The SEC provides specific guidance on booking reserves, and the rules only require “reasonable certainty,” which allows companies to use some assumptions. The SEC also does not require third-party verification, and most of the majors use internal staff to audit reserves.
According to the Journal, some Shell executives had a small incentive to boost reserves. The newspaper said some senior Shell managers are awarded year-end bonuses based on a companywide “scorecard” system, which rates the company’s performance on several metrics, including financial targets. Nearly 2% of the review is directly related to reserve additions, according to Shell.
Shell has hired New York-based Debevoise & Plimpton, a securities law firm, to represent it before the SEC. Shell representatives also have met with SEC investigators in Fort Worth to discuss the probe, but the SEC would not comment on the investigation.
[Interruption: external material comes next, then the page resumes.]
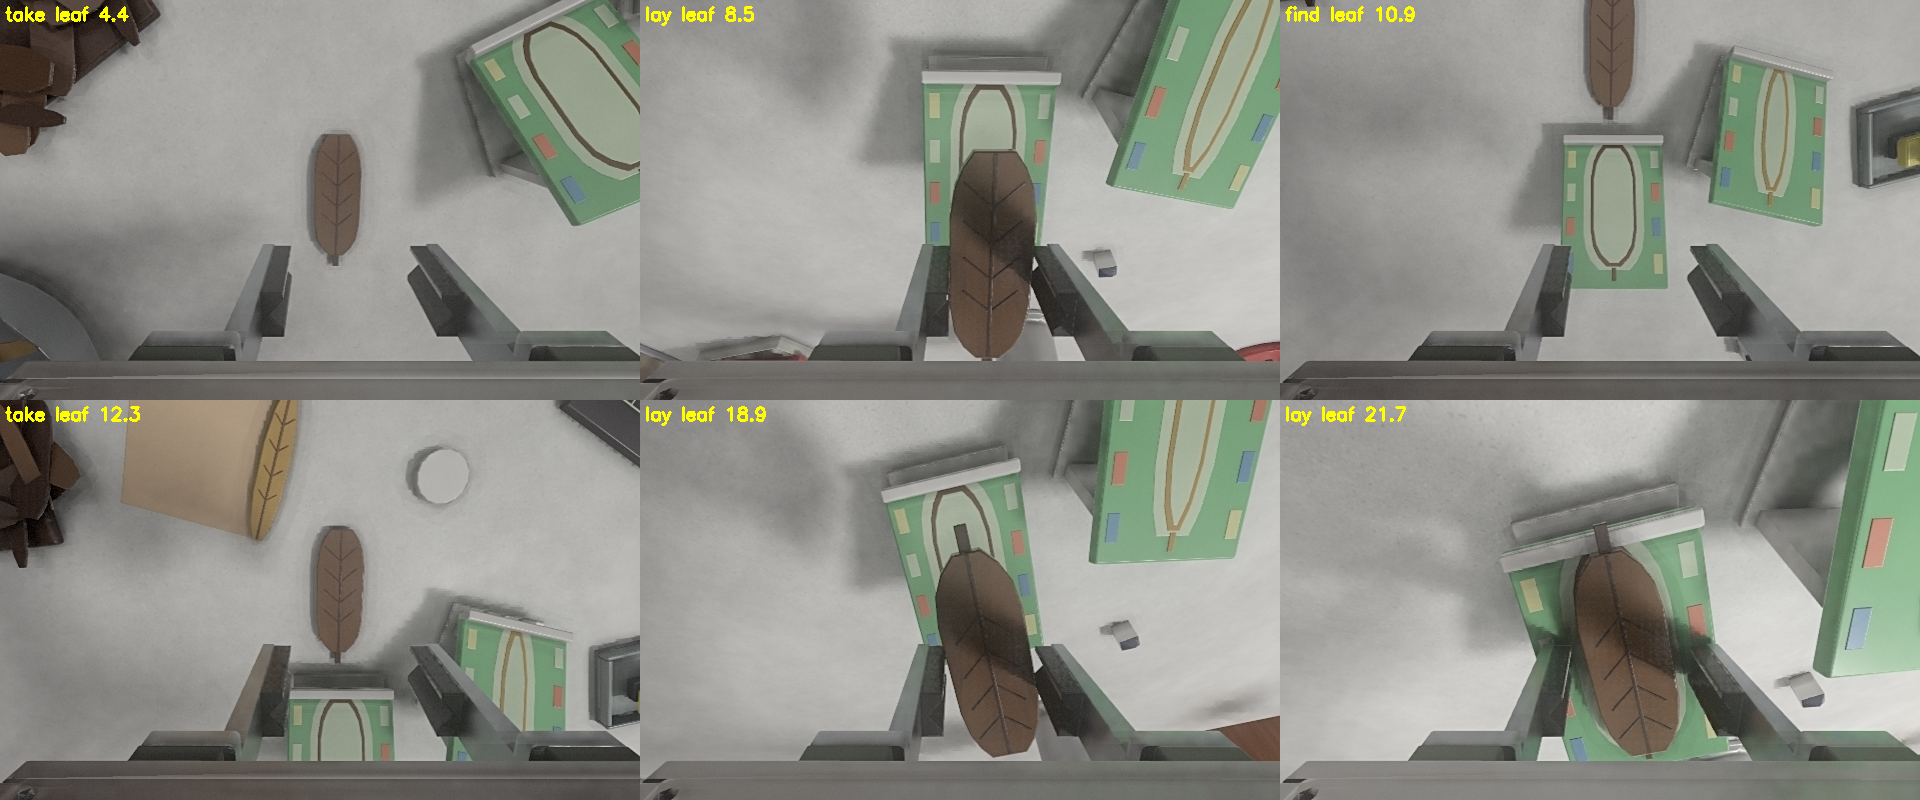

In another action, Houston-based El Paso Corp. apparently is exchanging information with the Securities and Exchange Commission (SEC) about its 41% reserves reduction, which was announced in February. El Paso reduced its reserve base as of the end of 2003 to 2.64 Tcfe from 4.46 Tcfe following an independent audit (see Daily GPI, Feb. 18). It also warned last month that the changes would result in a write-down of at least $1 billion as a non-cash charge against 4Q2003 earnings. No formal investigation has been announced, and the SEC had no comment.